Timing a Prescribed Burn

Differences in Burning the Prairie in Spring or Fall


Since fall burns, which are conducted after the growing season has ended (after November 15 in Wisconsin), do no harm to actively growing vegetation, they result in little or no selective damage to any group of plants (i.e. cool season species, warm season species, etc.). Fall burns are therefore generally “neutral” in that they do not favor one group of plants over another.


Mid to late spring prairie burns are usually scheduled to inflict maximum damage to cool season weeds and grasses, since they are entering or in the midst of their prime growing season at that time. This sets them back by removing their new green growth, which required expenditure of energy reserves in the roots’ “bank account.” They receive little or no return on that investment, and have to consume more energy to initiate new growth following he burn. The soil warms up rapidly after a mid-spring burn, favoring the primarily warm season prairie flowers and grasses, over cool season undesirable species. Burning in mid-spring after unwanted woody trees, shrubs and vines have leafed out does proportionally more damage to the cool season plants, compared to burning in early spring before they initiate new growth, or in late fall after they have gone dormant.


Dry sandy prairies and goat prairie on limestone or dolomitic slopes typically have a number of early blooming, cool-season flowers, such as Pasque Flower, Prairie Smoke, Puccoons, Downy Phlox, Lupine, Blue Eyed Grass, Shootingstar, Pussytoes, etc.
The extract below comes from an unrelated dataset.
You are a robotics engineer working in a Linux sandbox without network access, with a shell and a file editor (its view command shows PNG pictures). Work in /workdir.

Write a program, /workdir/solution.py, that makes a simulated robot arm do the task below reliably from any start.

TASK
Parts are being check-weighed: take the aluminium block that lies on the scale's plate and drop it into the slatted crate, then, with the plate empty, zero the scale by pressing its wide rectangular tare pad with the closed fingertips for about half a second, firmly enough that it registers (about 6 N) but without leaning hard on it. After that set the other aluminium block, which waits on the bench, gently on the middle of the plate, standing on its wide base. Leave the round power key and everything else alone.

There are cool season sedges and grasses that grow in these dry prairies as well, including Junegrass and Needlegrass. Mid-spring burns inflict serious damage to these species, since most are in full bloom at that time. To avoid this problem, dry prairies with early blooming native species can be burned either in early spring before plants emerge from winter dormancy, or in late fall when they are dormant.

Mid to late spring prairie burns tend to favor warm season grasses over many of the prairie flowers, since some warm season prairie flowers do begin growth in early to mid-April, and can be damaged when burned between late April and mid-May. Repeated burning in mid to late spring will push the balance of the prairie plant community away from the flowers in favor of the warm season grasses.  Burning in the latter part of fall prevents does little or no damage to the flowers, and tends to favor a more balanced mix of flowers and grasses.